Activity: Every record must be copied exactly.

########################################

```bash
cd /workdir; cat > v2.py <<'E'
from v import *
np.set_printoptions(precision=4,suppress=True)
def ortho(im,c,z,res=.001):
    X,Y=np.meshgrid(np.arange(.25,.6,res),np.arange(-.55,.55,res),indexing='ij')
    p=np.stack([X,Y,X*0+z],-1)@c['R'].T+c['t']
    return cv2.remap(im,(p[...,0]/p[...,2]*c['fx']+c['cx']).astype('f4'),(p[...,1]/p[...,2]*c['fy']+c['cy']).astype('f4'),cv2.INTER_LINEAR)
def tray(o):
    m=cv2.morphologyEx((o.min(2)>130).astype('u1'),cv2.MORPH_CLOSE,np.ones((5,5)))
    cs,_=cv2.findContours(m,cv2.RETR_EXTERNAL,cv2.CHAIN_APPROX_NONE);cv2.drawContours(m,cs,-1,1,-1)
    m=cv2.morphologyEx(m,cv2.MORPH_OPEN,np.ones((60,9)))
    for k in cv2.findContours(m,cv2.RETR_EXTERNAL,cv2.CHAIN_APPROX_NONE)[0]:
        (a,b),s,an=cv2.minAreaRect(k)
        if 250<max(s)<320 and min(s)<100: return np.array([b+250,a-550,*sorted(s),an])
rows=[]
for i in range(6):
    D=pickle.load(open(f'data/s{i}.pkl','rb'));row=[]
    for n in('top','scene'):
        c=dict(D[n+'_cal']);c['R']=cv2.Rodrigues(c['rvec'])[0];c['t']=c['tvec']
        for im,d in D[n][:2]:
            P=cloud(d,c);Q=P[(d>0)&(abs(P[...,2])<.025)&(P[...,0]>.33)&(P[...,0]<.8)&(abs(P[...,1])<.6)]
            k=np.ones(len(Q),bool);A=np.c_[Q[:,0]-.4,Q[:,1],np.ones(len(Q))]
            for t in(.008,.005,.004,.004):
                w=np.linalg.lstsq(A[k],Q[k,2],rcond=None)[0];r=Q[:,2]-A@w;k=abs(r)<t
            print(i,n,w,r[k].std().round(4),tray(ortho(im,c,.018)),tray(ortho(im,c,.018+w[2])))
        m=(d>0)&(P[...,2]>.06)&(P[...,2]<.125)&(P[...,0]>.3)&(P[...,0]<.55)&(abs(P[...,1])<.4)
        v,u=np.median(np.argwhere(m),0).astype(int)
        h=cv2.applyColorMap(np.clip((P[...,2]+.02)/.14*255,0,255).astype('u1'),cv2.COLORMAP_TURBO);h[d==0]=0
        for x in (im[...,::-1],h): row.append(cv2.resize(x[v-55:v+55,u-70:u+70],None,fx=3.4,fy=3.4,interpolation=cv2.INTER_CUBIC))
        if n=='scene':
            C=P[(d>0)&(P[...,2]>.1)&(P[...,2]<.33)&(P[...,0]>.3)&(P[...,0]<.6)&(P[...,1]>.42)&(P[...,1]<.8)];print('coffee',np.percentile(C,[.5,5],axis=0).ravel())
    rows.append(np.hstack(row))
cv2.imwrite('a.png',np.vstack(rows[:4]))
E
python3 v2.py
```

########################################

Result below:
```bash
cd /workdir; cat > v2.py <<'E'
from v import *
np.set_printoptions(precision=4,suppress=True)
def ortho(im,c,z,res=.001):
    X,Y=np.meshgrid(np.arange(.25,.6,res),np.arange(-.55,.55,res),indexing='ij')
    p=np.stack([X,Y,X*0+z],-1)@c['R'].T+c['t']
    return cv2.remap(im,(p[...,0]/p[...,2]*c['fx']+c['cx']).astype('f4'),(p[...,1]/p[...,2]*c['fy']+c['cy']).astype('f4'),cv2.INTER_LINEAR)
def tray(o):
    m=cv2.morphologyEx((o.min(2)>130).astype('u1'),cv2.MORPH_CLOSE,np.ones((5,5)))
    cs,_=cv2.findContours(m,cv2.RETR_EXTERNAL,cv2.CHAIN_APPROX_NONE);cv2.drawContours(m,cs,-1,1,-1)
    m=cv2.morphologyEx(m,cv2.MORPH_OPEN,np.ones((60,9)))
    for k in cv2.findContours(m,cv2.RETR_EXTERNAL,cv2.CHAIN_APPROX_NONE)[0]:
        (a,b),s,an=cv2.minAreaRect(k)
        if 250<max(s)<320 and min(s)<100: return np.array([b+250,a-550,*sorted(s),an])
rows=[]
for i in range(6):
    D=pickle.load(open(f'data/s{i}.pkl','rb'));row=[]
    for n in('top','scene'):
        c=dict(D[n+'_cal']);c['R']=cv2.Rodrigues(c['rvec'])[0];c['t']=c['tvec']
        for im,d in D[n][:2]:
            P=cloud(d,c);Q=P[(d>0)&(abs(P[...,2])<.025)&(P[...,0]>.33)&(P[...,0]<.8)&(abs(P[...,1])<.6)]
            k=np.ones(len(Q),bool);A=np.c_[Q[:,0]-.4,Q[:,1],np.ones(len(Q))]
            for t in(.008,.005,.004,.004):
                w=np.linalg.lstsq(A[k],Q[k,2],rcond=None)[0];r=Q[:,2]-A@w;k=abs(r)<t
            print(i,n,w,r[k].std().round(4),tray(ortho(im,c,.018)),tray(ortho(im,c,.018+w[2])))
        m=(d>0)&(P[...,2]>.06)&(P[...,2]<.125)&(P[...,0]>.3)&(P[...,0]<.55)&(abs(P[...,1])<.4)
        v,u=np.median(np.argwhere(m),0).astype(int)
        h=cv2.applyColorMap(np.clip((P[...,2]+.02)/.14*255,0,255).astype('u1'),cv2.COLORMAP_TURBO);h[d==0]=0
        for x in (im[...,::-1],h): row.append(cv2.resize(x[v-55:v+55,u-70:u+70],None,fx=3.4,fy=3.4,interpolation=cv2.INTER_CUBIC))
        if n=='scene':
            C=P[(d>0)&(P[...,2]>.1)&(P[...,2]<.33)&(P[...,0]>.3)&(P[...,0]<.6)&(P[...,1]>.42)&(P[...,1]<.8)];print('coffee',np.percentile(C,[.5,5],axis=0).ravel())
    rows.append(np.hstack(row))
cv2.imwrite('a.png',np.vstack(rows[:4]))
E
python3 v2.py
```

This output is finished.